I’ve been training with the Coach Potato to 5k in order to get ready for the 5k I’ve entered myself in. It’s been pretty easy, which should have alerted me right away. The program gives you two options, running for time or running for distance. Supposedly, both will get you to the 5k at the same speed. I’ve found out that’s a lie though. I was running for time because I found a nice podcast, and it’s a little easier to judge time rather than distance on a podcast.
I’ve also been running on my treadmill. I noticed that after all of my hard work the treadmill said I had only run some ridiculously small amount of mileage. Also, after I’ve finished torturing myself it says something completely asinine, like I’ve only burned 108 calories, which I always respond indignantly”You don’t know how much extra weight I’m lugging around as I run and you don’t know how short my legs are! If you knew that my legs are really as long as a short child’s, I’m sure you’d figure out I’ve burned more than 100 measly calories!” This is an ongoing conversation that my treadmill and I have.
So last week I decided that I really needed to run for distance. I figure that if I don’t start training by distance, somewhere around 2.7K I’ll be done running. My podcast will have reached the end, the podcaster will be announcing his congratulations and I’ll still be in the middle of the race. How much would that suck?
I abandoned the podcast, found some website that had a nice listing of “great songs to run to” and compiled a list from our already extensive music library.
Let me tell you, running for distance was a lot harder than running for time. I don’t think I’ve ever sweated this much!
Amazingly, while I was running I finally found my rhythm. The rhythm led to my first runner’s high in a very long time, like probably a decade. It was amazing. My body felt like a finely oiled machine, with rhythm!
Up until that point I felt like at any moment I might literally keel over and die. I was hot and sweaty and beginning to wonder why I had decided to run in the first place.
Turns out, my muse is Hilary Duff. Who would have known? Who would have known that my body loves Lizzie McGuire? I hadn’t really ever listened to anything by Hilary Duff, so the next day I put the whole album on my ipod. I figured that she’d make the 5k a breeze. She didn’t really do it for me, I was rather disappointed, until I came to the same song. All of a sudden, there was the rhythm. I was gliding. The whole time, I was thinking to myself, “Wow, I’m a runner!”
I’m pretty sure that it was the beat. The song was a remix version. I had a great idea. I made a playlist for all songs in our itunes with “remix”, and put them all on my ipod. It was something ridiculous like 5 hours of music. I figured that what I didn’t like, I could just skip past.

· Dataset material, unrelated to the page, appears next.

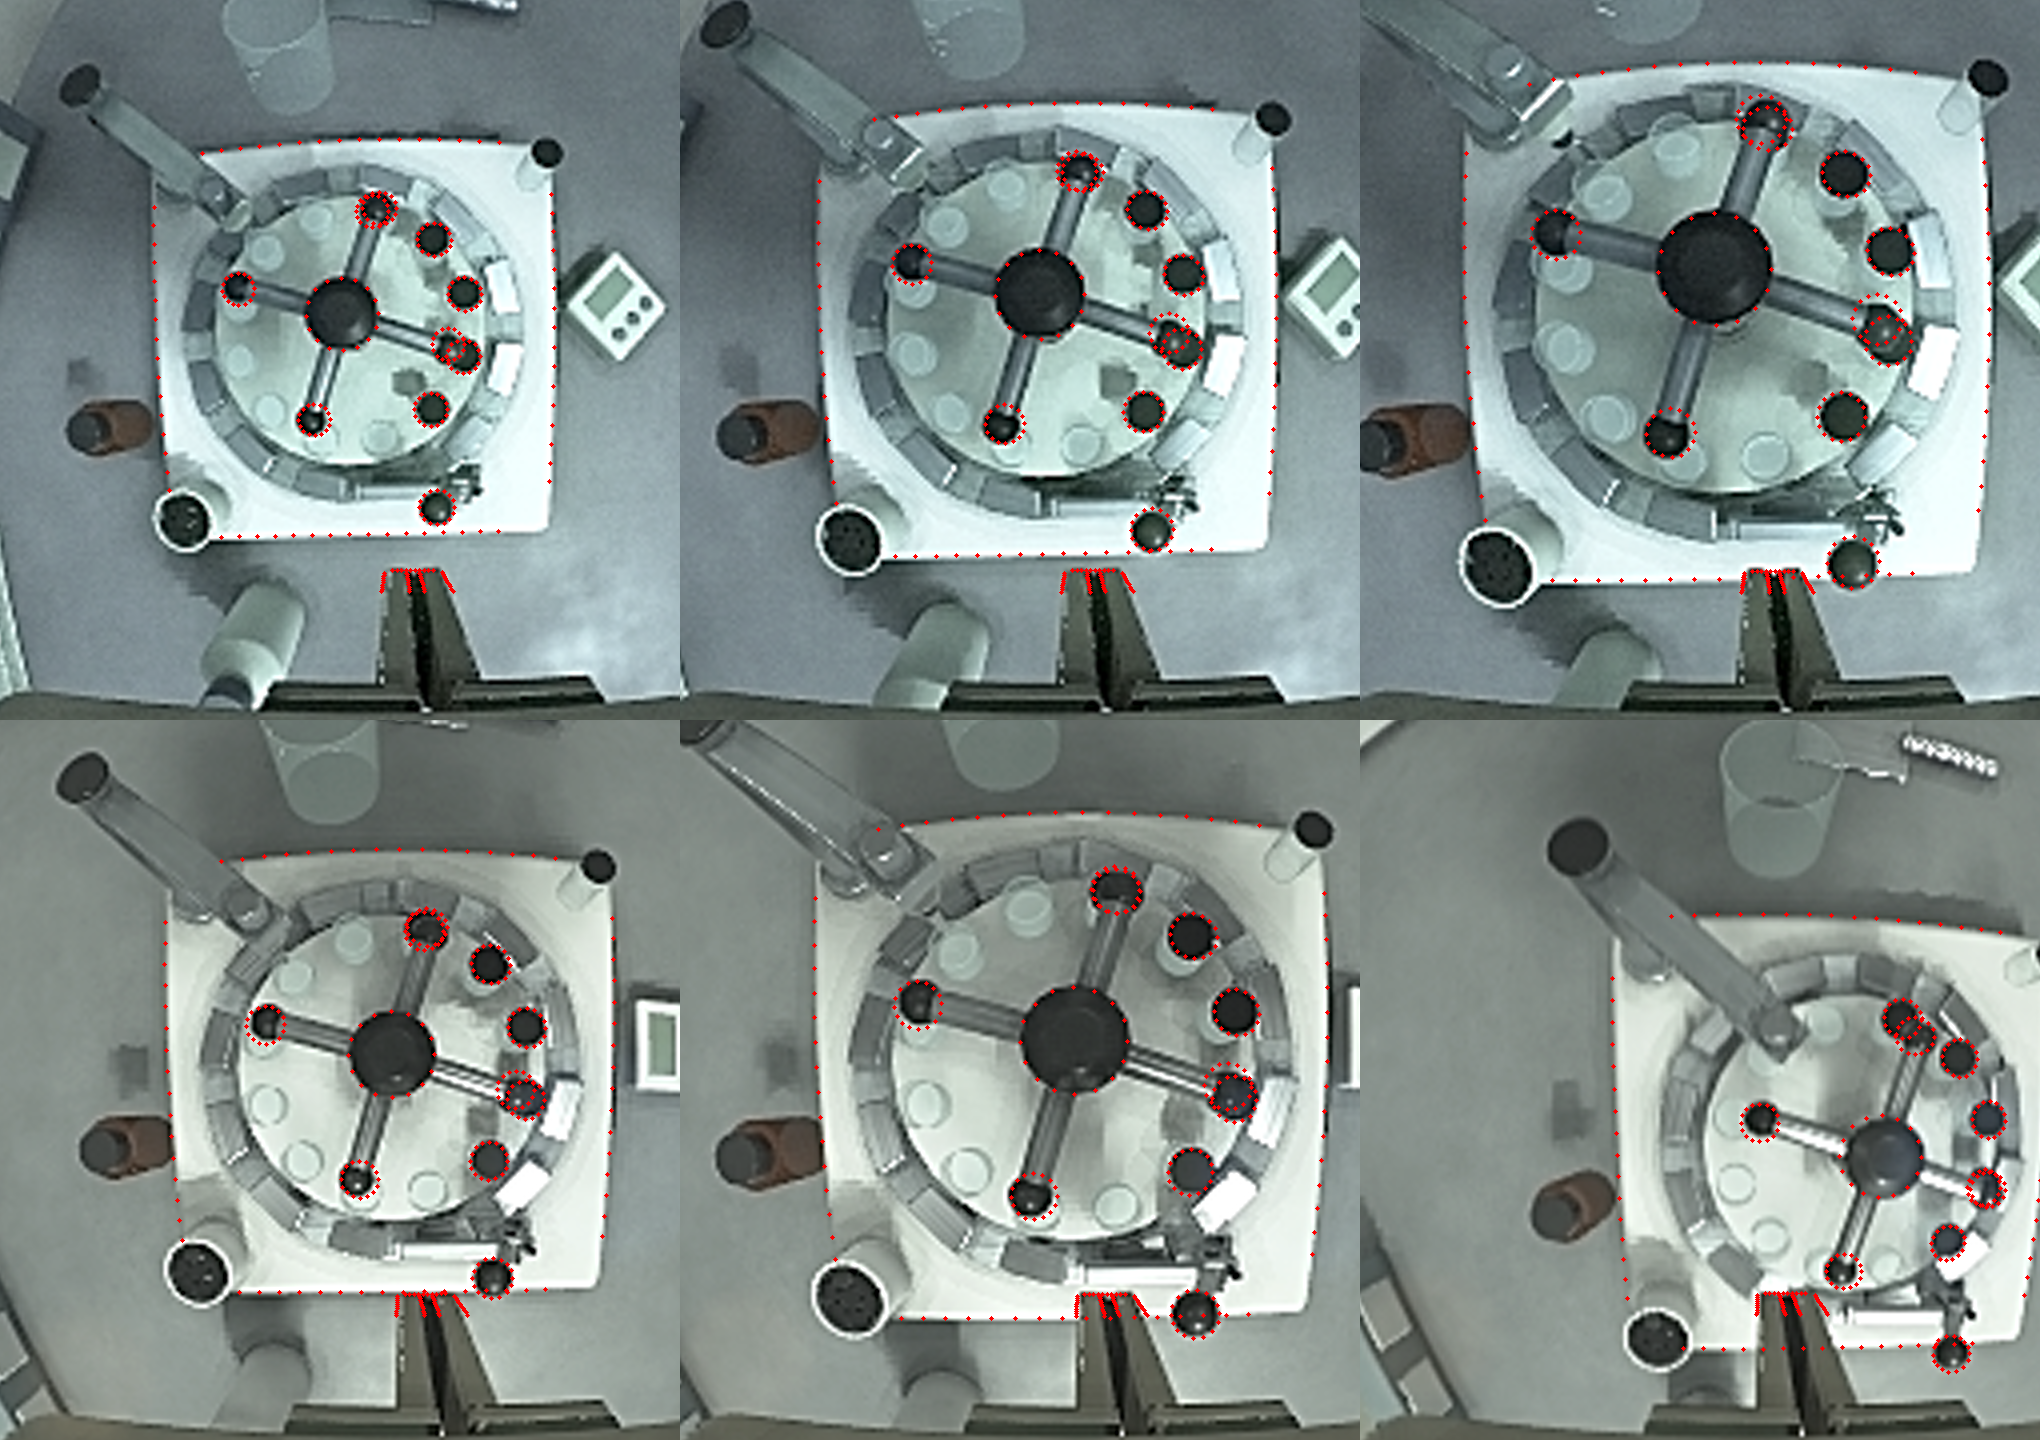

The next day I ran. A good majority of the running had my finger on my ipod skipping to the next song. I was beginning to think it was a terrible idea after the 12th skip in a row. And then, there was Hilary again, and my rhythm. And after Hil (because at this point we’re rather familiar) a couple of other songs kept the rhythm going.
and then there was this.
Let me tell you, it’s rather difficult to run and laugh. There is no rhythm while you’re trying to catch a deep enough breath to laugh.
🙂
You go girl!
Keep it up! I know you can do it!!
Awesome! Running is the most fun ever but I still have noooooo rhythm at all!!!!
If Dave is half as good as he thinks he is (:oD) you should be able to sort that library of doom by BPM. If you can’t, send me the Hillary Song and I can tell you what else uses that beat.
You are awesome! I haven’t experienced a runner’s high (I don’t run, duh), but I have been walking a lot and get cranky (just ask Allen) if I don’t do it every day. My inspirational music these days is Muse and HIM….they get me through the third lap around Woodward Park.